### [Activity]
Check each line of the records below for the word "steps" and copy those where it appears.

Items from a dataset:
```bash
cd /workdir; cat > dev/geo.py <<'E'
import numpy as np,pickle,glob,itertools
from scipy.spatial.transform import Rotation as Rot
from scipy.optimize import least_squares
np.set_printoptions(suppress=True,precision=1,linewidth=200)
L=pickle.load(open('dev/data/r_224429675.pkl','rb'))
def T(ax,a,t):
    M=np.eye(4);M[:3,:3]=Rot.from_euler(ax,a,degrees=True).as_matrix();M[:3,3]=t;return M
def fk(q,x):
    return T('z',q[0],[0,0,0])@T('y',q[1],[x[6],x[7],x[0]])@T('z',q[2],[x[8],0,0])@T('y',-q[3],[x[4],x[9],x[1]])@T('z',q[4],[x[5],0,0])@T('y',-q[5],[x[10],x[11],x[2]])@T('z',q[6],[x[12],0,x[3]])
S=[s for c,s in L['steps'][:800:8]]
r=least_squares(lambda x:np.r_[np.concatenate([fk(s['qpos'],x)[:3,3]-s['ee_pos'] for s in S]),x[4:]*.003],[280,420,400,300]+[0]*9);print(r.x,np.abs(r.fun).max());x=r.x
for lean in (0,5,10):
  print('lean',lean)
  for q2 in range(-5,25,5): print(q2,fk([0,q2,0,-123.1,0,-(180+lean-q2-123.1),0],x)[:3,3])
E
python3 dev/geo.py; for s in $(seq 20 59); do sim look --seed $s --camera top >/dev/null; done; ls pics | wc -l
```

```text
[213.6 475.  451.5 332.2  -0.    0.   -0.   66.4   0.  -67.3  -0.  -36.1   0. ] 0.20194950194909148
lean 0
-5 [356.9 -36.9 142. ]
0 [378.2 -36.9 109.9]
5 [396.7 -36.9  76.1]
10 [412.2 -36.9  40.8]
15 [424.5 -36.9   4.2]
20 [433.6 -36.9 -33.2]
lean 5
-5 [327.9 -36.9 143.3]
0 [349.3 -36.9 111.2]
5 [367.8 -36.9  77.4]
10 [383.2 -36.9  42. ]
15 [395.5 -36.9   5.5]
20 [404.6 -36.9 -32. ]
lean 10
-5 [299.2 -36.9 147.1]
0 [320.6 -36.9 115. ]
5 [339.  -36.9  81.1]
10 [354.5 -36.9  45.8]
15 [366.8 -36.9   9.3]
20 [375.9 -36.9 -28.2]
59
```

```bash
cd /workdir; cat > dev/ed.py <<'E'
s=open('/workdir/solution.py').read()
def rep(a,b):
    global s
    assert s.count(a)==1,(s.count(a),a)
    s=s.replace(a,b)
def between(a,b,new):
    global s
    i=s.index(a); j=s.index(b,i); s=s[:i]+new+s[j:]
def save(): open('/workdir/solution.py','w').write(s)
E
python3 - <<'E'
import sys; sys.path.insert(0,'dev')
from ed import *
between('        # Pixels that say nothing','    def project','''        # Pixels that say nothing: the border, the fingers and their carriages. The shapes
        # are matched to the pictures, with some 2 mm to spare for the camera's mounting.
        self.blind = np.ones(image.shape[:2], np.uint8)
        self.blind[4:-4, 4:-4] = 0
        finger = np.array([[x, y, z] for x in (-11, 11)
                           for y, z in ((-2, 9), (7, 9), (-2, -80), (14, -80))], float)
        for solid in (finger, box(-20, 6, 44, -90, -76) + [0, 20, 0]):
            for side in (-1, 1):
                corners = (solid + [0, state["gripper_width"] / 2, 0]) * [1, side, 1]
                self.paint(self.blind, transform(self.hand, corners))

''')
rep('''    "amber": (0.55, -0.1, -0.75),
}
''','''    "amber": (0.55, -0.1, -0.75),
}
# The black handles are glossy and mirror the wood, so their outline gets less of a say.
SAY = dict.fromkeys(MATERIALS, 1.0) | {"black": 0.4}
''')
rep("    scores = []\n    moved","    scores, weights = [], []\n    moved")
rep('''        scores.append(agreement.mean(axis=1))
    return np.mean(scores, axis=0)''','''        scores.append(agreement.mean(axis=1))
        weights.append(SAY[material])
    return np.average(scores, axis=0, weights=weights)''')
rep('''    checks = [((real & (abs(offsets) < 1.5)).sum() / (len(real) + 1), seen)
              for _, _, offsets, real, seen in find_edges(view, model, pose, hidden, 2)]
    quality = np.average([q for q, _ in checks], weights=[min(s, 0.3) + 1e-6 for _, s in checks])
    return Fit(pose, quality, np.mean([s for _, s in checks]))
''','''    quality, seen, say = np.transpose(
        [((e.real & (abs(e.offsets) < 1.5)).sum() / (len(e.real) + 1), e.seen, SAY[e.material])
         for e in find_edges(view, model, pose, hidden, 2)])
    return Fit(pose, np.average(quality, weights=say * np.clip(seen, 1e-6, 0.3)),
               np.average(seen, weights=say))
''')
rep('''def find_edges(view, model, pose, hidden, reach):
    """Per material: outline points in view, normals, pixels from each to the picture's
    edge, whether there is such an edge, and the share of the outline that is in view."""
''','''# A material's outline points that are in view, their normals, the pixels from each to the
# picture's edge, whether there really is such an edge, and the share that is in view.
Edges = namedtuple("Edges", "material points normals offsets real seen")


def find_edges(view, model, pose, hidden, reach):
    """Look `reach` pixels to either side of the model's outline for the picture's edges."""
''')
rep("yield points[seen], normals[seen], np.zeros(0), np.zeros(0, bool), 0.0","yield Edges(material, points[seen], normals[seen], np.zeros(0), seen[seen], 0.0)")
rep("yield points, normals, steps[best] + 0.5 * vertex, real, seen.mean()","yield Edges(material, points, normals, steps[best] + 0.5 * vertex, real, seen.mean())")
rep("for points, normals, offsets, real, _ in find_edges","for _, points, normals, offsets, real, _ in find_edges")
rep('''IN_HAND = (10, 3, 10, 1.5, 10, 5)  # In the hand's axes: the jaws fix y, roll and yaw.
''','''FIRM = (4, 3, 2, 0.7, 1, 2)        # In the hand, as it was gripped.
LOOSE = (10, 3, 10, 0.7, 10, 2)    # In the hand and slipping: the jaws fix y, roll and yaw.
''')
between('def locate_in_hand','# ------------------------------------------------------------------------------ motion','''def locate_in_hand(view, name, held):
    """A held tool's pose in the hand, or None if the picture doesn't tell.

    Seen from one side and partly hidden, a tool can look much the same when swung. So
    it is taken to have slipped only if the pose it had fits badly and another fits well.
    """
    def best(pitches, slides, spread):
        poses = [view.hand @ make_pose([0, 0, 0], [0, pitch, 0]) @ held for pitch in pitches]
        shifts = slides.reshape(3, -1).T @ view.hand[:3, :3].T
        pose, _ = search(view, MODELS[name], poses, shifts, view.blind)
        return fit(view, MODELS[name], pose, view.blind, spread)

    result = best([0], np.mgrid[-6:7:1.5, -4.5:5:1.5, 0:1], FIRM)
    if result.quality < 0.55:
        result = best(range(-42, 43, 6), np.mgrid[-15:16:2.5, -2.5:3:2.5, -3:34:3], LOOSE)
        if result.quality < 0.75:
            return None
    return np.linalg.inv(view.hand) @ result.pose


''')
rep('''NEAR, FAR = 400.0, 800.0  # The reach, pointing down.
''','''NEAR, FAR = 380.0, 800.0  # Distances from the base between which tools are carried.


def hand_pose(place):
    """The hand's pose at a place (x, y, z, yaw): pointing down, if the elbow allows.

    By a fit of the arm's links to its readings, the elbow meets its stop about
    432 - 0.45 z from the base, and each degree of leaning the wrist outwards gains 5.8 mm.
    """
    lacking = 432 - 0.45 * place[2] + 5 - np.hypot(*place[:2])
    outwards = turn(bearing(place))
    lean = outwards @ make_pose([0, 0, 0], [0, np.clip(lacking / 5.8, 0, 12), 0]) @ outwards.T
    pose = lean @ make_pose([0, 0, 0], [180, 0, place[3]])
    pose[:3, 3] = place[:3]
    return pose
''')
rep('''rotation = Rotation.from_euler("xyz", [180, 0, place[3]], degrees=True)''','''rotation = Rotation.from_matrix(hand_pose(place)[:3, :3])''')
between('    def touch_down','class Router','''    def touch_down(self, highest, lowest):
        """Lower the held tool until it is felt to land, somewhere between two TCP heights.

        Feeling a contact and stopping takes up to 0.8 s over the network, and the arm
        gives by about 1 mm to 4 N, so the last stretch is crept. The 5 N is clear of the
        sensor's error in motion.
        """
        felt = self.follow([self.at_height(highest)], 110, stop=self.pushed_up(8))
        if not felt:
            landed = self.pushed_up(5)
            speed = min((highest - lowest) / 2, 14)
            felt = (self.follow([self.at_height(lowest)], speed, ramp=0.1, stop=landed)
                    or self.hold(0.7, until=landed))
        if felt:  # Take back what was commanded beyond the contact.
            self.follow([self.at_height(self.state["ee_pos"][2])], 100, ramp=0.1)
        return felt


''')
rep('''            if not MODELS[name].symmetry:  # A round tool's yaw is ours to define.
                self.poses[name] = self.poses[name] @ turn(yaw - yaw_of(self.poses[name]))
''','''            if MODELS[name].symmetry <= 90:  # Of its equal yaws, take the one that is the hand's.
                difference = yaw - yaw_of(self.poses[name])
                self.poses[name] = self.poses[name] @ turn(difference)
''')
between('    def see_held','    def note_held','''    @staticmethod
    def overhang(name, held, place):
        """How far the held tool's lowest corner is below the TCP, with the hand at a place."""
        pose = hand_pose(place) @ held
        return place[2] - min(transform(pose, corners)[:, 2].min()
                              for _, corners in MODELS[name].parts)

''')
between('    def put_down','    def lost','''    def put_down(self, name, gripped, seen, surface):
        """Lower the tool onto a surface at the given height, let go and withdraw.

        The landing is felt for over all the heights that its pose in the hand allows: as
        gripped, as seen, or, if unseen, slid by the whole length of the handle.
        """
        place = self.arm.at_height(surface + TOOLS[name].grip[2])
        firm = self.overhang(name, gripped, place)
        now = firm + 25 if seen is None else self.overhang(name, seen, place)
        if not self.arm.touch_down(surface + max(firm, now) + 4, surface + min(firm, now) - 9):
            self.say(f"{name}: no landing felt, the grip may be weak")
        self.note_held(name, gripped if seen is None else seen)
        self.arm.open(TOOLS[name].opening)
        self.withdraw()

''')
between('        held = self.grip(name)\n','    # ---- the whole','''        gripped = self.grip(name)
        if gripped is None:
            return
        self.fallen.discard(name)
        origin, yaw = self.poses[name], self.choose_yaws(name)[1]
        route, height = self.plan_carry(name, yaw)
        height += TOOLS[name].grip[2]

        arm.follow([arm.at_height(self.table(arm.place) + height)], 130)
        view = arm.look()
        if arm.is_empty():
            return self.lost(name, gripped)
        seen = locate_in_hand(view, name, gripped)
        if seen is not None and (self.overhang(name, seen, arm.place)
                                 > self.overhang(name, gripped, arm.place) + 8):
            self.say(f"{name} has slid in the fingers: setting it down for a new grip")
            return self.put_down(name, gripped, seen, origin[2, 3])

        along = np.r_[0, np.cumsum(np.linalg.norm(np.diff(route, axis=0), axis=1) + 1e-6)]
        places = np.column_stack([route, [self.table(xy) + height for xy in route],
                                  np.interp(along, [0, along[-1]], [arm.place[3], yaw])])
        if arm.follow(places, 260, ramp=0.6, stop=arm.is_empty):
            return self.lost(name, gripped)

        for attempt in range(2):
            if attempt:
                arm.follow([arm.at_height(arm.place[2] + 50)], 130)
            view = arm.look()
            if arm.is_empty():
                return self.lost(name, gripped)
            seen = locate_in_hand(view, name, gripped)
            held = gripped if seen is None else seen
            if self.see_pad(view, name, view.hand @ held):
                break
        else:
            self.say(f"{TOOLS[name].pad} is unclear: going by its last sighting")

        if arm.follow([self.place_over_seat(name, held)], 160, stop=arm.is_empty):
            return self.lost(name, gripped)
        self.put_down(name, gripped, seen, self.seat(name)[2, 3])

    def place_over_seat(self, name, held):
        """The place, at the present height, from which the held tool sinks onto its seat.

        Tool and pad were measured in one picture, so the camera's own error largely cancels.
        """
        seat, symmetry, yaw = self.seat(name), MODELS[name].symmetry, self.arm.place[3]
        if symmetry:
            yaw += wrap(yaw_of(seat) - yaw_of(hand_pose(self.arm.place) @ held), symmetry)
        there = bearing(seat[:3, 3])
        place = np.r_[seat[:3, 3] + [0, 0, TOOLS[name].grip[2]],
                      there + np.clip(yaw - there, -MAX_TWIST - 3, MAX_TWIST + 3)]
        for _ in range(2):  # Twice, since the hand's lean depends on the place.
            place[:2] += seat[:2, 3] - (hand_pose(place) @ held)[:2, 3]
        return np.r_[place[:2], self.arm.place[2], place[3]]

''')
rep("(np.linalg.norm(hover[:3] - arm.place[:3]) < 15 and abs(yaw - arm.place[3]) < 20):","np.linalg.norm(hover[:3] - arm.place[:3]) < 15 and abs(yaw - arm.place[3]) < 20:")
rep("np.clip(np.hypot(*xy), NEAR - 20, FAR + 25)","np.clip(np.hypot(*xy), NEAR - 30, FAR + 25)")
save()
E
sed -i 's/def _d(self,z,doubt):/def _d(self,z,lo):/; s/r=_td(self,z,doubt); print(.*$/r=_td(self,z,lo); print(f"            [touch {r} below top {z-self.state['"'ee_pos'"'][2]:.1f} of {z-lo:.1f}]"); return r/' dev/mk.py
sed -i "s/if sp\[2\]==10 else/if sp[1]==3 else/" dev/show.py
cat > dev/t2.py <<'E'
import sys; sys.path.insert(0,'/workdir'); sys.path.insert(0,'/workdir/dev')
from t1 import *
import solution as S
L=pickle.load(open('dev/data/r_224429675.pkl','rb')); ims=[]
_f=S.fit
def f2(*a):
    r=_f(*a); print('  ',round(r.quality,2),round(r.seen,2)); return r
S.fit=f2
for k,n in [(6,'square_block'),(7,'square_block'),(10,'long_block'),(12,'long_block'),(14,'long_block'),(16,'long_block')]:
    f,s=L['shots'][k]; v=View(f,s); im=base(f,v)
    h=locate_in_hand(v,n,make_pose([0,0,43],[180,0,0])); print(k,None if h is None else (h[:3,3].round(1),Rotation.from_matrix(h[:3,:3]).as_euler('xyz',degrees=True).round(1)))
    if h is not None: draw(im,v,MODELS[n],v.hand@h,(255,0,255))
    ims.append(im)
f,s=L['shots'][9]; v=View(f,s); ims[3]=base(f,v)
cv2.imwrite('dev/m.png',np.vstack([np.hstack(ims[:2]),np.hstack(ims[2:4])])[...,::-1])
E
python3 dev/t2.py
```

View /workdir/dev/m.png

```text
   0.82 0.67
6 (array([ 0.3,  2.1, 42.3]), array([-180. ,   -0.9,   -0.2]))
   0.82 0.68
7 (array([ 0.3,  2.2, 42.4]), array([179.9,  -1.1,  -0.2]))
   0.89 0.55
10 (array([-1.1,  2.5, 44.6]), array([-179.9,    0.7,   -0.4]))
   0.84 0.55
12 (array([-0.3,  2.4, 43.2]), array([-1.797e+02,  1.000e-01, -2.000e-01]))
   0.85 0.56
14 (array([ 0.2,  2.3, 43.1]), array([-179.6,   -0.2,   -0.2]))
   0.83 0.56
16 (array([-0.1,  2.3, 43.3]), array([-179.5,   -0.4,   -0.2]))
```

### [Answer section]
S=[s for c,s in L['steps'][:800:8]]
rep("yield points, normals, steps[best] + 0.5 * vertex, real, seen.mean()","yield Edges(material, points, normals, steps[best] + 0.5 * vertex, real, seen.mean())")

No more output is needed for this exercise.